I benefici del riconoscimento Unesco
Il riconoscimento Unesco porta benefici tangibili. Pantelleria, iscritta nel 2014 per la coltivazione della vite ad alberello, ha registrato un aumento del 9,7% del turismo annuo, che sale al 75% fuori stagione, mentre gli agriturismi hanno incrementato la forza lavoro del 500% in dieci anni. L’arte dei Pizzaiuoli Napoletani, patrimonio dal 2017, ha visto crescere del 283% i corsi professionali e del 420% le scuole accreditate all’estero. Le Colline del Prosecco Superiore di Conegliano e Valdobbiadene, riconosciute nel 2019, hanno registrato un incremento del 45,4% nelle strutture turistiche e del 35,4% nei posti letto.
Nel biennio 2023-2024, i siti italiani con riconoscimento Unesco hanno registrato performance superiori rispetto a quelli privi di tutela: gli arrivi turistici sono cresciuti del 7,39% contro una riduzione del 3,26%, mentre le presenze sono aumentate del 14,87% contro il 2,5%.
Export da record
Il made in Italy a tavola intanto continua a conquistare il mondo. L’export agroalimentare ha chiuso il 2024 con un record storico di 69,1 miliardi di euro, quasi il doppio rispetto ai 37 miliardi del 2015. Se la crescita dovesse mantenersi sui ritmi attuali, le vendite all’estero potrebbero superare i 100 miliardi entro il 2030.
“Il riconoscimento della cucina italiana come patrimonio Unesco rappresenta una straordinaria opportunità di crescita economica per il Paese, a partire dall’export, che nel 2025 raggiungerà la cifra record di 73 miliardi di euro, nonostante dazi Usa, tensioni internazionali e blocchi commerciali”. Lo attesta una proiezione Coldiretti su dati Istat diffusa in occasione dell’Assemblea nazionale della più grande organizzazione agricola d’Italia e d’Europa, riunita a Roma con il presidente e il segretario generale, Ettore Prandini e Vincenzo Gesmundo. Nei primi nove mesi dell’anno – riferisce il report – l’agroalimentare nazionale ha registrato una crescita del 6% sui mercati globali, con l’obiettivo di consolidare e possibilmente aumentare ulteriormente questo risultato entro fine anno.
Il prodotto più esportato è il vino, davanti a ortofrutta trasformata, formaggi, pasta e derivati dei cereali, frutta e verdura fresche, salumi e olio d’oliva.

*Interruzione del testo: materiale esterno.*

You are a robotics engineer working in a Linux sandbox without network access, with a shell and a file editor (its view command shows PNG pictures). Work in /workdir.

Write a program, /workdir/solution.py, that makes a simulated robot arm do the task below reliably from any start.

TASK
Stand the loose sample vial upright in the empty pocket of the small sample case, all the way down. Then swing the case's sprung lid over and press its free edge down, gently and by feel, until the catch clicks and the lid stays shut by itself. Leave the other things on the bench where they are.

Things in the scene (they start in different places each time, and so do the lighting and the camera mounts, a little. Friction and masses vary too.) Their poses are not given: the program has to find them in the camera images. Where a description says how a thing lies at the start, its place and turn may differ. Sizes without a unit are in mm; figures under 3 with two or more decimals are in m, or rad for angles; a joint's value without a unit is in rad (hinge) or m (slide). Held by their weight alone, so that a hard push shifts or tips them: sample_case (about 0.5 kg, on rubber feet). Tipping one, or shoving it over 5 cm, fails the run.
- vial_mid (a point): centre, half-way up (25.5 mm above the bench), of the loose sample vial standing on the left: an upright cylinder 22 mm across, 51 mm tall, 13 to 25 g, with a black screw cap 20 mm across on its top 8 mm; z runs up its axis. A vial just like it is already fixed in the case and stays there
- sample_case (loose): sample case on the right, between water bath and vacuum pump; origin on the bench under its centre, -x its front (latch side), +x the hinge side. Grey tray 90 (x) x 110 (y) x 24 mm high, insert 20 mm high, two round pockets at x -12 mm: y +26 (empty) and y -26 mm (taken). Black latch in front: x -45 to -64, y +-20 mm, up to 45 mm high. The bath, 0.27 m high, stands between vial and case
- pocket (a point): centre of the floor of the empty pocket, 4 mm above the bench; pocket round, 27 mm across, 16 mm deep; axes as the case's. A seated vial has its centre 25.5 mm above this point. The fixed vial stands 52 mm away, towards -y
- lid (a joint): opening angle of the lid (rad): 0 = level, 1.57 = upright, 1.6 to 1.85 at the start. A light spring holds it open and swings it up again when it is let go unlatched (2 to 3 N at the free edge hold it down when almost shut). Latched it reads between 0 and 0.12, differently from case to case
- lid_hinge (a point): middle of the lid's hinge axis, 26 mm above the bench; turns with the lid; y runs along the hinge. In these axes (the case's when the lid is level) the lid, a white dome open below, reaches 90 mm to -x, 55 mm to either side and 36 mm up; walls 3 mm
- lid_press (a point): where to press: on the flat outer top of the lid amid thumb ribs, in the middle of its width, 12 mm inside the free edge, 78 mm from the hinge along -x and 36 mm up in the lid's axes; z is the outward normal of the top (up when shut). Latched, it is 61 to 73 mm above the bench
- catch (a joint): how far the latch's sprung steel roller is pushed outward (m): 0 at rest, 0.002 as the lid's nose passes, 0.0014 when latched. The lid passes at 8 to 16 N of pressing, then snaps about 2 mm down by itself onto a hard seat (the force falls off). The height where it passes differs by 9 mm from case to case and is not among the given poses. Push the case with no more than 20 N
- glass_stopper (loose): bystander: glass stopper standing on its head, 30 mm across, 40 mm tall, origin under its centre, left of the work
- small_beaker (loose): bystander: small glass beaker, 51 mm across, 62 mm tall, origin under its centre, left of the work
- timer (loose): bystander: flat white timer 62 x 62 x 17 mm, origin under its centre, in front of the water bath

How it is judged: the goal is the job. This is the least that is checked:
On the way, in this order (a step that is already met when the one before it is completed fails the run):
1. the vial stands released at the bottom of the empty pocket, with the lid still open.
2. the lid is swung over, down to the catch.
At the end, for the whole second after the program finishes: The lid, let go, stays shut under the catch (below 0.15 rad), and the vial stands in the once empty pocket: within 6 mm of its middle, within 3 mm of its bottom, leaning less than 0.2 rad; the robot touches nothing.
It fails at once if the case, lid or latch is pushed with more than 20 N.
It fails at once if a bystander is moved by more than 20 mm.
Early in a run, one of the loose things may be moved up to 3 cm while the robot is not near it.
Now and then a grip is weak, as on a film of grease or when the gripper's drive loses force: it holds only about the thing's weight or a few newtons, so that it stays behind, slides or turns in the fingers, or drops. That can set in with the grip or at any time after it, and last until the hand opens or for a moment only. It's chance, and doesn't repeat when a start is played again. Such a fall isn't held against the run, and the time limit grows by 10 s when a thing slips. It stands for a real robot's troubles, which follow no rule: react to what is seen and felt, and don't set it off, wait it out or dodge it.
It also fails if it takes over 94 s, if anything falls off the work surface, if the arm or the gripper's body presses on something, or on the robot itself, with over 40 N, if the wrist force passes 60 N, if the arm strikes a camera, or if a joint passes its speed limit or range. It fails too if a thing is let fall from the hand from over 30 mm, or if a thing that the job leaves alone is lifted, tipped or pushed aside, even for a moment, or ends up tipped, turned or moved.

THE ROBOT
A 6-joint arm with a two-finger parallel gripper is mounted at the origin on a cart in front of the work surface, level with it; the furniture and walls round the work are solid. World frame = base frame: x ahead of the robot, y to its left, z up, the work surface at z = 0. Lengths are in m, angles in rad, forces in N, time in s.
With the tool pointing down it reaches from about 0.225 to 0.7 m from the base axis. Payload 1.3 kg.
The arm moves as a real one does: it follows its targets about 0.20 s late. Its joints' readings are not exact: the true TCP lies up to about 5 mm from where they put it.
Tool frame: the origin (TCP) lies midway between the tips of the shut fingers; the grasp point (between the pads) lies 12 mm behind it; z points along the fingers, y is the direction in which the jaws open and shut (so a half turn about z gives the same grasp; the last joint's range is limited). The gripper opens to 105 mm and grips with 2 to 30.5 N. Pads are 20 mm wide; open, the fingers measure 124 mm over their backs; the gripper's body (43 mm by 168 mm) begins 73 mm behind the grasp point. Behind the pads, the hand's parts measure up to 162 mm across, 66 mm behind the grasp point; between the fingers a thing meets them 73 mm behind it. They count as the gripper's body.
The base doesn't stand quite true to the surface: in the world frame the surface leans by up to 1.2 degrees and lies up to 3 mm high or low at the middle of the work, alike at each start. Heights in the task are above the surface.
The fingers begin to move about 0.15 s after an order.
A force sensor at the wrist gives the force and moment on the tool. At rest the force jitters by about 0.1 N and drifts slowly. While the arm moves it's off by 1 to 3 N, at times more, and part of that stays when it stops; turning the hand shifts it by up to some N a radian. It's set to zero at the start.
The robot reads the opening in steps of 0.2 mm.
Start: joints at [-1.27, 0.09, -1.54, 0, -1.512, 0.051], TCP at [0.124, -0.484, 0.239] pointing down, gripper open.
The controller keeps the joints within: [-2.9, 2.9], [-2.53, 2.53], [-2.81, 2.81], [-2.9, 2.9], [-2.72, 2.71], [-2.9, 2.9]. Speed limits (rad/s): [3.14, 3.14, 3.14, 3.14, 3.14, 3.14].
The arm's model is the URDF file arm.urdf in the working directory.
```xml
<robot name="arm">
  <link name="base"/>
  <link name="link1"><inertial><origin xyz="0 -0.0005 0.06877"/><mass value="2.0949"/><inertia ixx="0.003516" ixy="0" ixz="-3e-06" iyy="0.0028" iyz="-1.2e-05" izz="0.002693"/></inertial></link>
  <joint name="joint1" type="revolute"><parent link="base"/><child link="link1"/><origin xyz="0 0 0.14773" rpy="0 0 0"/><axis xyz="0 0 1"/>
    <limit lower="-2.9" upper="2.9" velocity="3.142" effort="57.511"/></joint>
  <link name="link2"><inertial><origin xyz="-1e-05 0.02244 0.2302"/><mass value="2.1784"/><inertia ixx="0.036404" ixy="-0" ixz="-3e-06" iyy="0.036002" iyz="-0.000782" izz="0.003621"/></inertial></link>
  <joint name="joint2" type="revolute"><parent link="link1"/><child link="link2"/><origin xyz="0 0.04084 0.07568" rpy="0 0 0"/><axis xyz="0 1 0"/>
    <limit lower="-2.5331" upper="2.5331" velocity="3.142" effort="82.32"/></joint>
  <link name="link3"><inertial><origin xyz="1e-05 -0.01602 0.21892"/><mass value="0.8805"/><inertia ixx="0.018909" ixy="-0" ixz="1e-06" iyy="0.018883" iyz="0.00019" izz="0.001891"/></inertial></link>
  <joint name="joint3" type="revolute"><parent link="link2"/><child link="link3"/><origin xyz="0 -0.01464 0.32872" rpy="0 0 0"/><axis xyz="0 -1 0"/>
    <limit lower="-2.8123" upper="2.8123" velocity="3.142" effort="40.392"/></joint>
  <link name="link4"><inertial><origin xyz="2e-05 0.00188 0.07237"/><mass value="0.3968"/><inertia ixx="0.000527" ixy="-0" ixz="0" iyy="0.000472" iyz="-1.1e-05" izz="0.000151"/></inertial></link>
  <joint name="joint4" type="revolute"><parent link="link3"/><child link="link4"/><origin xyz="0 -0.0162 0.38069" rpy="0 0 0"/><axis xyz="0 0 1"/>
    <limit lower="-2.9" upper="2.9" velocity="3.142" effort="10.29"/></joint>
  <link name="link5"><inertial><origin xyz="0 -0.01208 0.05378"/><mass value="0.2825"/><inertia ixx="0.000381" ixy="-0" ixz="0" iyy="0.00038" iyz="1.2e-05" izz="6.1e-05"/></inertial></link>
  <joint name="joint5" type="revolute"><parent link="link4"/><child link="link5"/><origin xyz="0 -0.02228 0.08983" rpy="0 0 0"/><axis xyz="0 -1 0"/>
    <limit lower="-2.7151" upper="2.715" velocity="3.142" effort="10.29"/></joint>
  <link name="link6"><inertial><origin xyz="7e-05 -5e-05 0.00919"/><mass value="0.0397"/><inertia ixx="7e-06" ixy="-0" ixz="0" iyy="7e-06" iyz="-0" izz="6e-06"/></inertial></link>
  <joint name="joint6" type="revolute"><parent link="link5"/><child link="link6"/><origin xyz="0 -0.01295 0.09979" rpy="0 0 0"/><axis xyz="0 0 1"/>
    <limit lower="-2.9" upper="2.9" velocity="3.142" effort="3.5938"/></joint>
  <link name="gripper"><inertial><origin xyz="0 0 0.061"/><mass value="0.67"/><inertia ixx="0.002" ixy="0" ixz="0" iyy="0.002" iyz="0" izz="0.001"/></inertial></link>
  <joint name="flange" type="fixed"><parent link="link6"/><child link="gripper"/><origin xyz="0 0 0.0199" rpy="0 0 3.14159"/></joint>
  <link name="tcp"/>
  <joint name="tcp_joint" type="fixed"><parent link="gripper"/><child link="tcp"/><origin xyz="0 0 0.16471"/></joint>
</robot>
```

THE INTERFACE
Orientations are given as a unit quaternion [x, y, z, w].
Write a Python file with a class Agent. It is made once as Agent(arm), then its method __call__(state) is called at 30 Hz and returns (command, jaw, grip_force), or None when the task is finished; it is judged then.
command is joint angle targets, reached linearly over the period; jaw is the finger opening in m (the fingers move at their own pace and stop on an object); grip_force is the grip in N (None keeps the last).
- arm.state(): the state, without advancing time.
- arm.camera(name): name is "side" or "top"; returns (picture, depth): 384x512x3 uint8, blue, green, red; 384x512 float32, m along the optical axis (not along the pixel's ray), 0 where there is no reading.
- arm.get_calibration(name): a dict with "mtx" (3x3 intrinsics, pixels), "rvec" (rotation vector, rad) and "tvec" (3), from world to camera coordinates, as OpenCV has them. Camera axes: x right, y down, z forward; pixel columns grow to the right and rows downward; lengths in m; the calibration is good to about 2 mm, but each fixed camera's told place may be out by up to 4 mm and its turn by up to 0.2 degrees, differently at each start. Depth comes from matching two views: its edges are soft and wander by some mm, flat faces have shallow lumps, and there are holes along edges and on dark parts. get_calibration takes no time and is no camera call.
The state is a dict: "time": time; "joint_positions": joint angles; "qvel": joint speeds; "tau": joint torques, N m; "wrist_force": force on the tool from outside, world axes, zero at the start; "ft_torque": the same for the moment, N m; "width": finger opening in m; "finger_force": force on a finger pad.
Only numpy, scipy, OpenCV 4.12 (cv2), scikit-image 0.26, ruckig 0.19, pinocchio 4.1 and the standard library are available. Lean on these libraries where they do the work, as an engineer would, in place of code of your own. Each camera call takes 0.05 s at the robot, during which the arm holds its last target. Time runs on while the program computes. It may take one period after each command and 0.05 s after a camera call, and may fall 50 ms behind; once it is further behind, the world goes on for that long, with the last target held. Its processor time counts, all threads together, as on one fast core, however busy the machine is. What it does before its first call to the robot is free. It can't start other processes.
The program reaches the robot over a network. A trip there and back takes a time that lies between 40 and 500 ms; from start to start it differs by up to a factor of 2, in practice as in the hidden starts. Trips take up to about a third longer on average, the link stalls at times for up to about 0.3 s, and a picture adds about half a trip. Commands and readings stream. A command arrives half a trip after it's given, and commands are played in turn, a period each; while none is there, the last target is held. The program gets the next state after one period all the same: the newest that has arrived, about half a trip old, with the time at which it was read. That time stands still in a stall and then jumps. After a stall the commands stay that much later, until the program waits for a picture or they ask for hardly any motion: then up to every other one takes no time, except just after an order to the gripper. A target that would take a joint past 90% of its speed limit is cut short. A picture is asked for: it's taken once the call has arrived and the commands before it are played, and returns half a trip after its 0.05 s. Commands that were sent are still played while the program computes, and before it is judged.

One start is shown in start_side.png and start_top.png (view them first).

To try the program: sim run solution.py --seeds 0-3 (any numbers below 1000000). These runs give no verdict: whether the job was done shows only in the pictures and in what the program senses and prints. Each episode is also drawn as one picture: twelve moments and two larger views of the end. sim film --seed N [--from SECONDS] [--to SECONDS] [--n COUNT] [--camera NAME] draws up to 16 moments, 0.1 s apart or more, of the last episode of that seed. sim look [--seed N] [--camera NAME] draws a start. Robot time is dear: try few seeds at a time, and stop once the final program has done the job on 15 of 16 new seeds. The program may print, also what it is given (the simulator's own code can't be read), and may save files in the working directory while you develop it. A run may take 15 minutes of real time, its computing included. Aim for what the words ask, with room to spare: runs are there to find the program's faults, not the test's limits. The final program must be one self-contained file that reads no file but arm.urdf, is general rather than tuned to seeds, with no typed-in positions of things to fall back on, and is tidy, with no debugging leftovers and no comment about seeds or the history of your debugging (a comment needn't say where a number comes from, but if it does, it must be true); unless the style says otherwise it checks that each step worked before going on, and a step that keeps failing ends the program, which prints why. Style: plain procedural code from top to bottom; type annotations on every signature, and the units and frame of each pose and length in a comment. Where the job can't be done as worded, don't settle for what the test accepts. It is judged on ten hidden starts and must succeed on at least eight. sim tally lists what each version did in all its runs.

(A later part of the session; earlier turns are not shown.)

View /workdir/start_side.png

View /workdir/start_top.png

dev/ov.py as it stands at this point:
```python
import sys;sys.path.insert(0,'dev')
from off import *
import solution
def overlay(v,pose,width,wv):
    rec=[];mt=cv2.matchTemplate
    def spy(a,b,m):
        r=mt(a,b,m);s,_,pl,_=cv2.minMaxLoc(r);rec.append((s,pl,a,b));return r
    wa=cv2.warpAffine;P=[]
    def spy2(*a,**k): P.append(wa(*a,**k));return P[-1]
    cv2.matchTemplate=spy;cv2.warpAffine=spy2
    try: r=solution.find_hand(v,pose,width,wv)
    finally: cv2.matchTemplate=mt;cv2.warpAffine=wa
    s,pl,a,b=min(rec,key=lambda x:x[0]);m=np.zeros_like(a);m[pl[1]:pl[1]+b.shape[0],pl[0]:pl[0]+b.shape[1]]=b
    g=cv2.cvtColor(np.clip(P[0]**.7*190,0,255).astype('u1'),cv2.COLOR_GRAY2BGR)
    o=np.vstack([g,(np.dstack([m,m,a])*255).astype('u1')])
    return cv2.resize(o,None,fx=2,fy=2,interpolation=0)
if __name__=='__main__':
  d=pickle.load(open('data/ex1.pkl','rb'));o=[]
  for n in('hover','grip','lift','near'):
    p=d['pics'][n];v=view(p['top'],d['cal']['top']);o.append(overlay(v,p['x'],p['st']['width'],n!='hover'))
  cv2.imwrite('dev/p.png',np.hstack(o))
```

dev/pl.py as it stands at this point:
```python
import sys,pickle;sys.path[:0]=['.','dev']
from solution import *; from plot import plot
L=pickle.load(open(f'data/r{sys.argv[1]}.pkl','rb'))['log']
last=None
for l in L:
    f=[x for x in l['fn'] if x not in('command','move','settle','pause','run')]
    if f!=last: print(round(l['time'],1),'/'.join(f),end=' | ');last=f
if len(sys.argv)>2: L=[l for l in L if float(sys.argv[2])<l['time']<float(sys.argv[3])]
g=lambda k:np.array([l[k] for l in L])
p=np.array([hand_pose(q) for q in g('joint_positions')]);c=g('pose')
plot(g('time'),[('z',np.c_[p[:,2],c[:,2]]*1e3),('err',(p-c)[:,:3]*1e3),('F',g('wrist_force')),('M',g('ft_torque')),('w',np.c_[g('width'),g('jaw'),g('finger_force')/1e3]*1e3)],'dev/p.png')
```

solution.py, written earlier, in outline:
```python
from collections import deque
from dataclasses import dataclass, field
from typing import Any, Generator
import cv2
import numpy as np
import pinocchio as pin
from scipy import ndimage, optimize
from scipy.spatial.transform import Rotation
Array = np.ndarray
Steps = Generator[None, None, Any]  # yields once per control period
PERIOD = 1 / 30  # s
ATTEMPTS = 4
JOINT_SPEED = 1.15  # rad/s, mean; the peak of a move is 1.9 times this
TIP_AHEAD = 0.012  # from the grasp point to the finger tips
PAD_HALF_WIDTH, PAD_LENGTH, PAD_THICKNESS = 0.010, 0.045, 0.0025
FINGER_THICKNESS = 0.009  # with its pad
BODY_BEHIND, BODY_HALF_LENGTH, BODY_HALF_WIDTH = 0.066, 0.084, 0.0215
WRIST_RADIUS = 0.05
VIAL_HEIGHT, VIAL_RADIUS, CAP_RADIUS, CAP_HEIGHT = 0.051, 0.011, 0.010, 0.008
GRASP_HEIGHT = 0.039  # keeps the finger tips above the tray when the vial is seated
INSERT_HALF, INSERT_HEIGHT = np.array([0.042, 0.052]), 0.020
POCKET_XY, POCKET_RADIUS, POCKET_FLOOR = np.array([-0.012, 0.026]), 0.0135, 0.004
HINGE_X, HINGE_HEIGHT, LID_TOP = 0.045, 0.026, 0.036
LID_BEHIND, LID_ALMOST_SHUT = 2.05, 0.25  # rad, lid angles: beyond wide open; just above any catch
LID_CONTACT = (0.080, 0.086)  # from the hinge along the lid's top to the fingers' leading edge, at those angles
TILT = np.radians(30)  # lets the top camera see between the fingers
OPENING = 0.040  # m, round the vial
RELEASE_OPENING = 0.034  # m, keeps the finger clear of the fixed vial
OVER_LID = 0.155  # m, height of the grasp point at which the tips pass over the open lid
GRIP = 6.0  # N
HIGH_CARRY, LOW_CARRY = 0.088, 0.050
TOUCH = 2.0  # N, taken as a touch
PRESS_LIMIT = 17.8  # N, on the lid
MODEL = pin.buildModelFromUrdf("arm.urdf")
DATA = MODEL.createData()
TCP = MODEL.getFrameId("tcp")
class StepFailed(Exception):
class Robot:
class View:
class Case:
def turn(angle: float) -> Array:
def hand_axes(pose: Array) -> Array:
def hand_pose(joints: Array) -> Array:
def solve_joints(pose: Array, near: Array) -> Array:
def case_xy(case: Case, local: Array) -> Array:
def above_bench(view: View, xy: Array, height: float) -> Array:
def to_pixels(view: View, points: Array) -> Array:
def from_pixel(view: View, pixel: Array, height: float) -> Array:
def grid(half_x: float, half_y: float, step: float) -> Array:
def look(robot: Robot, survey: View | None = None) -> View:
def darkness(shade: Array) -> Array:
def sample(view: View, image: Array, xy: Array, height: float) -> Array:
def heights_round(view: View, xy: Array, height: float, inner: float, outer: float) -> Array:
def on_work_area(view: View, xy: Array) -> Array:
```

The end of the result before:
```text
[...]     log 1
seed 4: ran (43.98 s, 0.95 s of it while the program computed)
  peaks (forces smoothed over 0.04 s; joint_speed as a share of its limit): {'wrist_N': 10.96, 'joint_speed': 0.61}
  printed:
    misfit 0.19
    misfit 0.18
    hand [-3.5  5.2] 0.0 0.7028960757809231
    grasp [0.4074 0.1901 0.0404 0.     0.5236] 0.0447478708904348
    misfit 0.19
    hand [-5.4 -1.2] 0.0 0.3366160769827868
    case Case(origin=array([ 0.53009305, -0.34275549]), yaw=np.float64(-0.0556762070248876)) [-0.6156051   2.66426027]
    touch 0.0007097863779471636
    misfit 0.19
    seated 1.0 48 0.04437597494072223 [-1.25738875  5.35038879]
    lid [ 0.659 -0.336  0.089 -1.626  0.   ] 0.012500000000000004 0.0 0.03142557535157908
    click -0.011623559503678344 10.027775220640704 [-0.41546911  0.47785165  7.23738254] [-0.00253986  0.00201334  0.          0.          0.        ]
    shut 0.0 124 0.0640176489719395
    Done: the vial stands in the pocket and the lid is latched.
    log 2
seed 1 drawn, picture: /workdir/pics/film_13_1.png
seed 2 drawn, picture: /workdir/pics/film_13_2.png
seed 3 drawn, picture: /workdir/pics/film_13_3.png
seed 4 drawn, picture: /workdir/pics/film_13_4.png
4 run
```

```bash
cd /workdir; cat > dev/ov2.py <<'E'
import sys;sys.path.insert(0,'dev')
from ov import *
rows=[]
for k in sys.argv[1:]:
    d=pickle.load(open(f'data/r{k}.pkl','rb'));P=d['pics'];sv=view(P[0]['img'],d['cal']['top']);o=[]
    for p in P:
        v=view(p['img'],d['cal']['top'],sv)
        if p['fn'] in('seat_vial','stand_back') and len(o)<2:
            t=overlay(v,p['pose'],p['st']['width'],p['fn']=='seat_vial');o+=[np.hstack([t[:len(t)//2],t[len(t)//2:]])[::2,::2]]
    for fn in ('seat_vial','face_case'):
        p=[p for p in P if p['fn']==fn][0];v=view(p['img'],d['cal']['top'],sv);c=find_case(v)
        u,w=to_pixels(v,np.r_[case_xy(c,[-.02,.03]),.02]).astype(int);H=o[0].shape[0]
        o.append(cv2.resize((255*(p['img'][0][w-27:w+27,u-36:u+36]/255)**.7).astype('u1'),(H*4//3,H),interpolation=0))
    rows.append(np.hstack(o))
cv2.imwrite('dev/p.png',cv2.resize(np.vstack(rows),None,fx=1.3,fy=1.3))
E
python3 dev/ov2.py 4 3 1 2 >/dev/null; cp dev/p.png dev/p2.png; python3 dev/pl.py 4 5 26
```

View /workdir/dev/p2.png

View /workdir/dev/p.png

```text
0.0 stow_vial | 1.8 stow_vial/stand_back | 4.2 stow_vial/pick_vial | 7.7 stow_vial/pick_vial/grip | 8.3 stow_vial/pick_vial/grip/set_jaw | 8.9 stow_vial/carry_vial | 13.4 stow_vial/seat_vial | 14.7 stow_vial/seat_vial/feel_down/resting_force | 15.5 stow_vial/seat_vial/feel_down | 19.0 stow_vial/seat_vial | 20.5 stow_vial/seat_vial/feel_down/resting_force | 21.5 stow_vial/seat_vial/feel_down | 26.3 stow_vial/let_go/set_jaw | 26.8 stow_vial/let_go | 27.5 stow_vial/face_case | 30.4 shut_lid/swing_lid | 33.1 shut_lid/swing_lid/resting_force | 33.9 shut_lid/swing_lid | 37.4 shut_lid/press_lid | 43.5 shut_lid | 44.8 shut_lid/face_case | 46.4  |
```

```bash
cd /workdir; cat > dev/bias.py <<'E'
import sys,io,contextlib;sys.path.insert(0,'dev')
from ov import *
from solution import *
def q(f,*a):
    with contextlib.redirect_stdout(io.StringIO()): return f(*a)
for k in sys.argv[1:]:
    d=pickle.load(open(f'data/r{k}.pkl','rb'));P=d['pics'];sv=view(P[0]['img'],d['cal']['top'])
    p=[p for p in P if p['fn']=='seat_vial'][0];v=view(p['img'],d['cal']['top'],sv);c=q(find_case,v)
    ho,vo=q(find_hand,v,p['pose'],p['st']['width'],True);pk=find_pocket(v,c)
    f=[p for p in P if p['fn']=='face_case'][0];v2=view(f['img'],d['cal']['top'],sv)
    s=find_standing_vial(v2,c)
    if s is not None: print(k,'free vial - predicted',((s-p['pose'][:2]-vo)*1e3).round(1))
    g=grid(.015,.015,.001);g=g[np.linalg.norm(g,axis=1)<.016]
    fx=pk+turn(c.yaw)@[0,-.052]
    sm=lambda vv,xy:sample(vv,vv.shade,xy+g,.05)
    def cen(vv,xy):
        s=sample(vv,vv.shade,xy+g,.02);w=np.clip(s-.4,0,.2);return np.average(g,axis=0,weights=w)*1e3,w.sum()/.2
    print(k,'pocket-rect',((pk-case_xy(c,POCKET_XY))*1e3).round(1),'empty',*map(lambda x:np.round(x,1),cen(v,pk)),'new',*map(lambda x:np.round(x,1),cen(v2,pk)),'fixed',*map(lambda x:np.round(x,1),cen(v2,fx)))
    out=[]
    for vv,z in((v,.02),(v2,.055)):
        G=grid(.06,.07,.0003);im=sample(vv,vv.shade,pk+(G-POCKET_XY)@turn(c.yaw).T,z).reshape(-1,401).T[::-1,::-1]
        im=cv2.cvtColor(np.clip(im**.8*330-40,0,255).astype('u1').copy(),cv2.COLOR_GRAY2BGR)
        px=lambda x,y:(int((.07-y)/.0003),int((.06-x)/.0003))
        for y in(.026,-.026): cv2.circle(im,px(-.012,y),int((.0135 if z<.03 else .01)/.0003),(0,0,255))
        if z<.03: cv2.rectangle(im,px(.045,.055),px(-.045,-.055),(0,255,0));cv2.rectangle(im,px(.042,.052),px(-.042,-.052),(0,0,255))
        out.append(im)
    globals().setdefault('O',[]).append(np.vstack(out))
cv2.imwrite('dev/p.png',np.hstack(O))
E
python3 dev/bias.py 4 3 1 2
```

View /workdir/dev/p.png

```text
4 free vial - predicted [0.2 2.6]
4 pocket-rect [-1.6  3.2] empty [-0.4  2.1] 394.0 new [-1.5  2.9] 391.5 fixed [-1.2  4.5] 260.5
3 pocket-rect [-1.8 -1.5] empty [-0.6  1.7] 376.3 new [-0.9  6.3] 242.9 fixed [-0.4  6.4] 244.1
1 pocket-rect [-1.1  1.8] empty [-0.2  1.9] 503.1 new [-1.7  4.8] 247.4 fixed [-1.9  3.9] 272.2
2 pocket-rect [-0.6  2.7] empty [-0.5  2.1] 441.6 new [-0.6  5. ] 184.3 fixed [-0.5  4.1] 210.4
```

La Germania resta il principale mercato di sbocco dei prodotti agroalimentari italiani, con una crescita nel 2025 del 7%, seguita da Francia (+6%), Stati Uniti (-1%), Gran Bretagna (+3%) e Spagna (+15%)”.
A oggi, il sistema agroalimentare impiega 4 milioni di persone e si regge sull’attività di 700mila imprese agricole, 70mila industrie alimentari, oltre 330mila realtà della ristorazione e 230mila punti vendita al dettaglio. L’Italia guida l’Unione europea per valore aggiunto agricolo, con oltre 42 miliardi di euro previsti nel 2024, e si conferma prima anche per valore generato per ettaro: quasi 3mila euro, il doppio rispetto alla Francia.